In a sizzling thriller, JAG lawyer Sean Drummond (Private Sector, 2003, etc.) has two days to save POTUS from a mad, bad killer even smarter than Sean is.
Not easy, as followers of this series well know, since Major Drummond’s foxiness is world-class. But from the beginning of a skein of horrific murders, the mad, bad guy seems always to be a giant step ahead of the good guys, Sean included. First, White House Chief of Staff Terry Belknap and his wife are annihilated in their own home, along with the four magnificently trained secret-service agents assigned to protect them. Next, the White House receives a chest-thumping message promising that the president himself is history and no force on earth can save him.
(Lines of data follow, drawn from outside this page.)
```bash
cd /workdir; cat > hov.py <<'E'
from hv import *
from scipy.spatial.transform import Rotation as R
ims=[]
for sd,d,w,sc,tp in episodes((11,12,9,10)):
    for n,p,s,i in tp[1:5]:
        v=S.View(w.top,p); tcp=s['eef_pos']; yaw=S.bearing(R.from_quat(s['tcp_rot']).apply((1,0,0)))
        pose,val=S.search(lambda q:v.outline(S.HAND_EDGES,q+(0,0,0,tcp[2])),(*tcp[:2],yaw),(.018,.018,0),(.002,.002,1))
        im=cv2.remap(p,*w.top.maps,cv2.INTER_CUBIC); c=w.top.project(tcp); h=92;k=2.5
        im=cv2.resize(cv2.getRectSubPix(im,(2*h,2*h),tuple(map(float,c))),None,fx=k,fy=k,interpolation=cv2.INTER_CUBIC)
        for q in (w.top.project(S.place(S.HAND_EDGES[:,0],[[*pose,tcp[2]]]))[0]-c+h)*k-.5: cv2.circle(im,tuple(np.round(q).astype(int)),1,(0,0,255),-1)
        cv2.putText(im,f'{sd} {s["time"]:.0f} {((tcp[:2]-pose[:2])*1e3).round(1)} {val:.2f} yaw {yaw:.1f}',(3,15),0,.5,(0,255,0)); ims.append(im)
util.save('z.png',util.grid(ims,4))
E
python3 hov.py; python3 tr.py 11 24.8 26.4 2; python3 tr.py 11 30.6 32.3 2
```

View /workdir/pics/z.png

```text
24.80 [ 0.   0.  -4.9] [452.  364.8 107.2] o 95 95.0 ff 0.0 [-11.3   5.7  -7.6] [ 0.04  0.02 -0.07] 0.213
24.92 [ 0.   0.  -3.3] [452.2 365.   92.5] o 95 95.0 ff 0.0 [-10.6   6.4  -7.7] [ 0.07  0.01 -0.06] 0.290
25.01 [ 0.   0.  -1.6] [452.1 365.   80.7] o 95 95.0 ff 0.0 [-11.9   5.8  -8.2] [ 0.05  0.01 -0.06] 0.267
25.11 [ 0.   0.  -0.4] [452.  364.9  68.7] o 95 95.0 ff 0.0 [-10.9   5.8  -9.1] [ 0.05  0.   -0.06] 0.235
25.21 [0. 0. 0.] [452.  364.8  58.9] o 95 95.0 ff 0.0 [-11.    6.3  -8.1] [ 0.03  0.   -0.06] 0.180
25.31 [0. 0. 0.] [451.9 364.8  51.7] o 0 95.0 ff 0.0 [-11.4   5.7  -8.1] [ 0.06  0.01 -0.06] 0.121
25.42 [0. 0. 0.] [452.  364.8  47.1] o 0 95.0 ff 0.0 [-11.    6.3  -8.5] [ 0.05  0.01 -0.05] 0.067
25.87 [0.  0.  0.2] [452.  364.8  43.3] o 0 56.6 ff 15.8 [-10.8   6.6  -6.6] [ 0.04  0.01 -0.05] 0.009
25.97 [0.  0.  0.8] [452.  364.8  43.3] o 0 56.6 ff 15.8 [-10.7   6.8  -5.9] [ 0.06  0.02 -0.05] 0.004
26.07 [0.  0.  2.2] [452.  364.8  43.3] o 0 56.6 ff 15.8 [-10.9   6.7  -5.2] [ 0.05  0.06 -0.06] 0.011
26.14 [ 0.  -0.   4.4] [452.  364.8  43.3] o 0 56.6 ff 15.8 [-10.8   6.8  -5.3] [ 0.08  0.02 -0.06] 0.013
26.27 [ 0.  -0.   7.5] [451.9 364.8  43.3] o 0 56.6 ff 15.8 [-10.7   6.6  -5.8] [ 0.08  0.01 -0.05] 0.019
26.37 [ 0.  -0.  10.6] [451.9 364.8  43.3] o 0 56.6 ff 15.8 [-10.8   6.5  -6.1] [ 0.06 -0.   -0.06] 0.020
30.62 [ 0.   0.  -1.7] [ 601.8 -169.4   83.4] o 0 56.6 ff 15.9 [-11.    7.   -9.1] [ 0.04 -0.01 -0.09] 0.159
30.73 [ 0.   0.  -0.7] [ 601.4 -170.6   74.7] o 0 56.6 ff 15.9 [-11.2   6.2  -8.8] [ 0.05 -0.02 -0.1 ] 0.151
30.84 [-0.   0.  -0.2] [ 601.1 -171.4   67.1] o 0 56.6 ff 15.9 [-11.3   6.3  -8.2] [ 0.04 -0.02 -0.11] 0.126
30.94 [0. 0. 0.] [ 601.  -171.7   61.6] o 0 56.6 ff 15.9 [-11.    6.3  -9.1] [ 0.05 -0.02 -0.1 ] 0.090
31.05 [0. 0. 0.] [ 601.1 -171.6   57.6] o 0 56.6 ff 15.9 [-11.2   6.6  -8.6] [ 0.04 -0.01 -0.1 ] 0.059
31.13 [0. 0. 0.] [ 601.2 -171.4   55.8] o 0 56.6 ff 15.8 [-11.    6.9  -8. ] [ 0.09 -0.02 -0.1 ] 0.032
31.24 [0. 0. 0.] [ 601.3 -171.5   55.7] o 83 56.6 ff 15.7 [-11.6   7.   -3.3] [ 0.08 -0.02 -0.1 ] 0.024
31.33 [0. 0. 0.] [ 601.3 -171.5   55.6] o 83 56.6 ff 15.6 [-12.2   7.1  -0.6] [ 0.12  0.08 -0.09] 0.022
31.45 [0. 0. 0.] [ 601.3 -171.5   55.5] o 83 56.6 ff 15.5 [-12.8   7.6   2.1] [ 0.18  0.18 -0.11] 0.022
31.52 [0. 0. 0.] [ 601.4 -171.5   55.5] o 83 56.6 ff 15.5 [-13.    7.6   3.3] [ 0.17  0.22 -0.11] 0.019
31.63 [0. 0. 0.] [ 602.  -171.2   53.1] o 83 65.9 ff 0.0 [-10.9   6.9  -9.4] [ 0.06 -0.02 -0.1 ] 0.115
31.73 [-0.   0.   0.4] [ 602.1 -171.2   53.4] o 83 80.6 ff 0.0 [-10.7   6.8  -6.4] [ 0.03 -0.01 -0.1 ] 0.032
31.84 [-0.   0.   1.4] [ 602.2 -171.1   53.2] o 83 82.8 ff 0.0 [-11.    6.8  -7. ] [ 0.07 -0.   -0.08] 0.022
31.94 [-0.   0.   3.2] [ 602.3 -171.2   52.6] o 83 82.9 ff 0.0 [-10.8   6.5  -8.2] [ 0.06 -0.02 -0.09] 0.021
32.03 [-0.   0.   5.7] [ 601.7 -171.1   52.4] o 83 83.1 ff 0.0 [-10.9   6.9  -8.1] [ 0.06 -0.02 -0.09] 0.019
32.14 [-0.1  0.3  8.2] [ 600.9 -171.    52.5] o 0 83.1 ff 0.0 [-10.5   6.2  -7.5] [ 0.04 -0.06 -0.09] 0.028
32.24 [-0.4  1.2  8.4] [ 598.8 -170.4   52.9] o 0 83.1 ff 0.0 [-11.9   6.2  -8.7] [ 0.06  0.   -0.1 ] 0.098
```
Remorselessly followed by the murders of a Supreme Court justice and the chairman of the Republican National Committee, the mad, bad boast begins to take on the aspect of revealed truth. Outmaneuvered at every turn, Sean, on temporary duty with the CIA’s Office of Special Projects, decides there must be a mole in the woodwork. Only that could explain the sophisticated security systems confidently breached, the ready and diabolical exploitation of habits, behavior patterns, and peccadilloes once considered intensely private. FBI Special Agent in Charge Jenny Mangold agrees with Sean, and together they root around in personnel files, on high alert for suspicious smells. They find one, or at least they think they do: a man so blinded with hate that indiscriminate slaughter appears to him nothing other than a measured response to an unhappy childhood. The good guys mount their chase. And while they do, brash, tough, iconoclastic Sean and his brainy, leggy partner try hard not to get distracted by each other.
When on his game, as he is here, the mouthy lawyer with the susceptible heart is as good as the genre offers.